Ultimately, asceticism and politics are united because, as Herbert McCabe said, “there is no real unity to the world, the only authentic unity is in the struggle.” And in this struggle, asceticism establishes an analogous link between individual and collective action and thus provides a coherent model for political resistance. When one mortifies the body, one in turn mortifies the body politic. The moment that you carry on after renouncing some vestige of your false self is the moment you reveal the possibility of living beyond a false society.
It is difficult to think of a greater witness for our time than this.
Fr. Caleb Roberts serves as the curate of Emmanuel Memorial Episcopal Church in Champaign, Illinois.
Thank you for this thoughtful and incisive post. I am curious if you have any recommendations or suggestions as to which ascetic practices you think most appropriate as forms of resistance at this cultural moment? Which practices do you suspect will “open up” the possibilities of leaving behind our “false selves” and thus our “false society”? Thanks again!
You’re welcome! Good question. The easy answer would be all of them, as one of the implications of my argument here is that each and every ascetical act entails a social and political critique.

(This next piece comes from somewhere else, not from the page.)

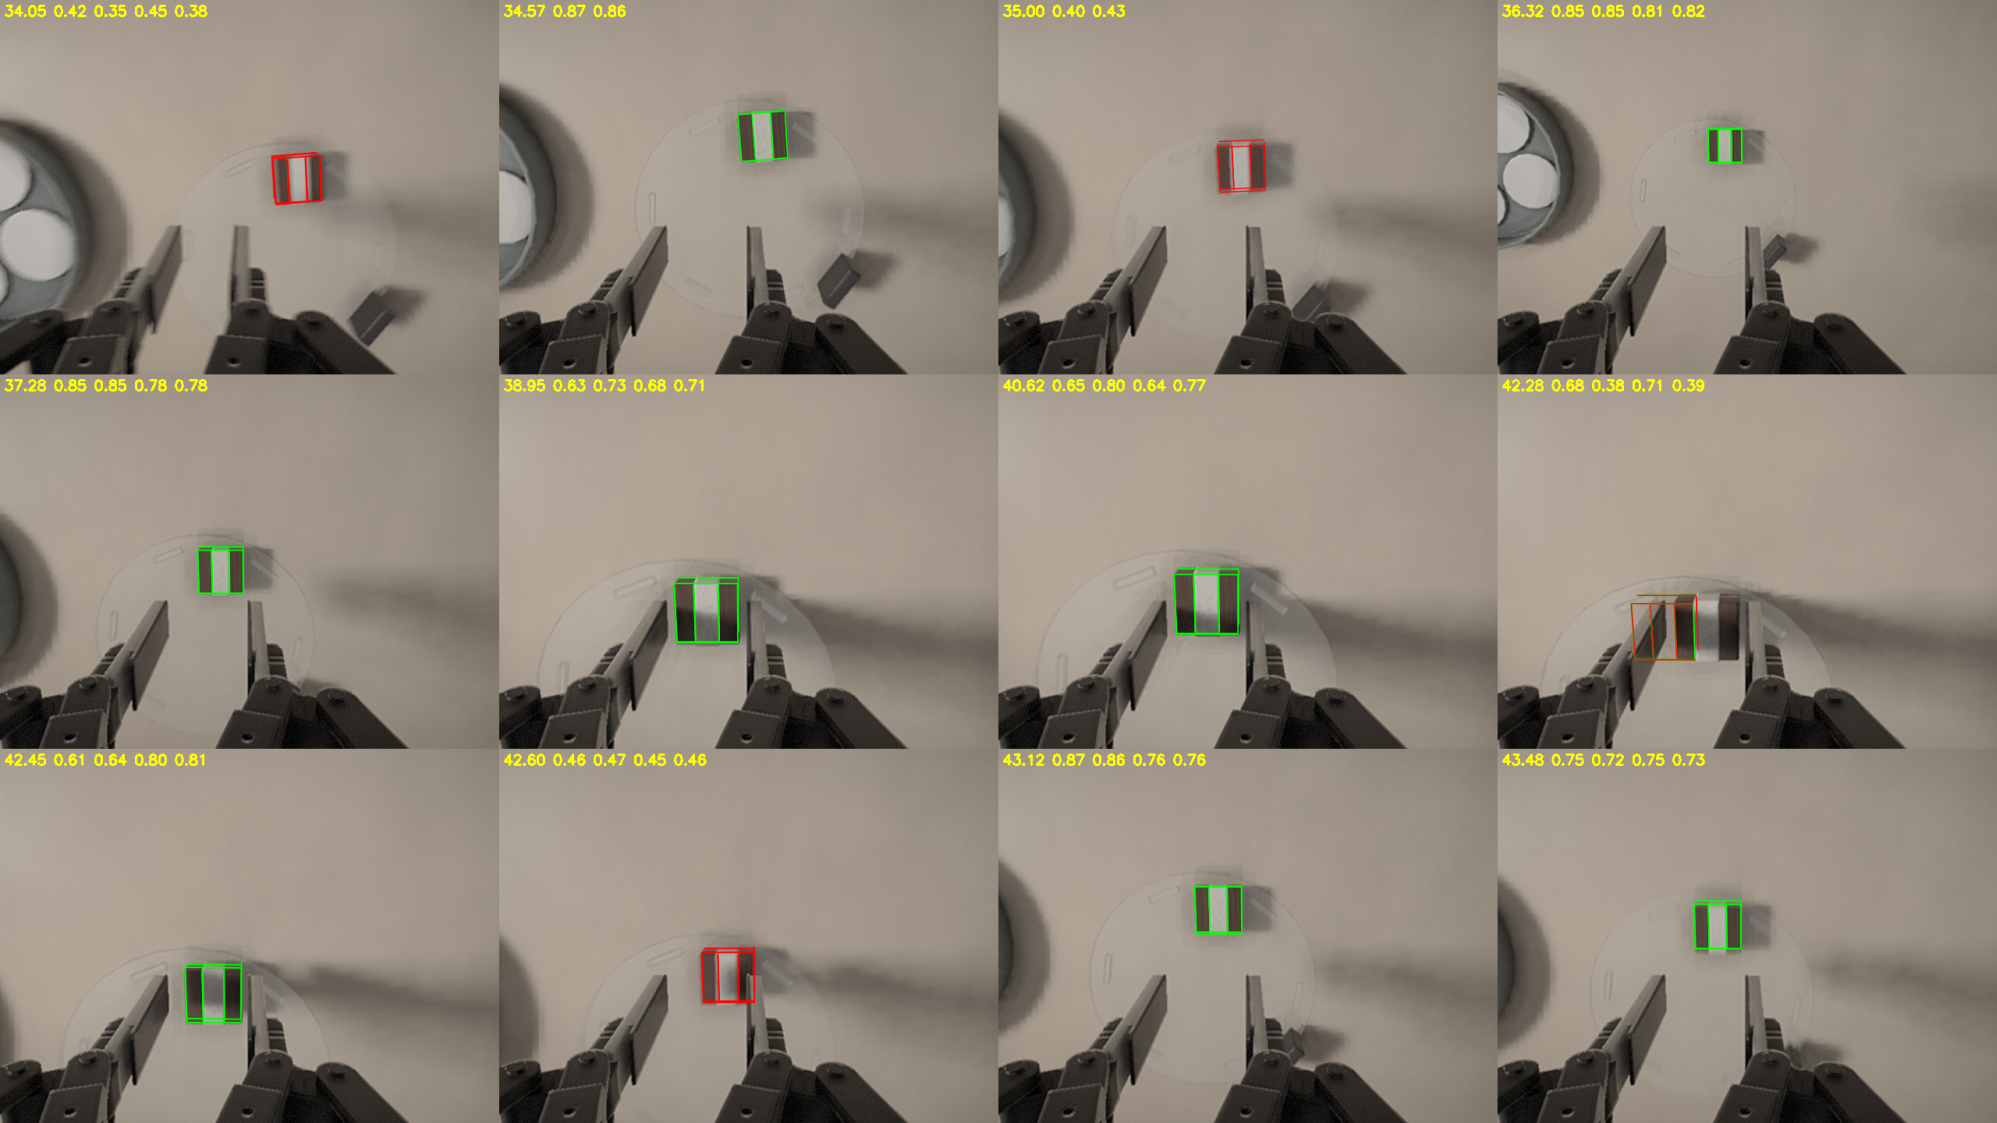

It’s not that we have to try to append a political “upshot” on top of what is otherwise a merely private and individual practice; rather, the individual body is always a function of the collective body, such that what is done in the former is necessarily done in the latter.
So, for example, almsgiving resists both the commodification of exchange as well as the logic of merit as established by wage labor.
Thank you Caleb. I understand your point that the practices you are suggesting have an inherent critique ‘built in’ if you will and do not need to be ‘applied’ per se, precisely because they have a collective force even when practiced ‘individually’–these are helpful qualifications. Thanks again.
Reading Thomas Merton’s “New Seeds of Contemplation” is a good pathway.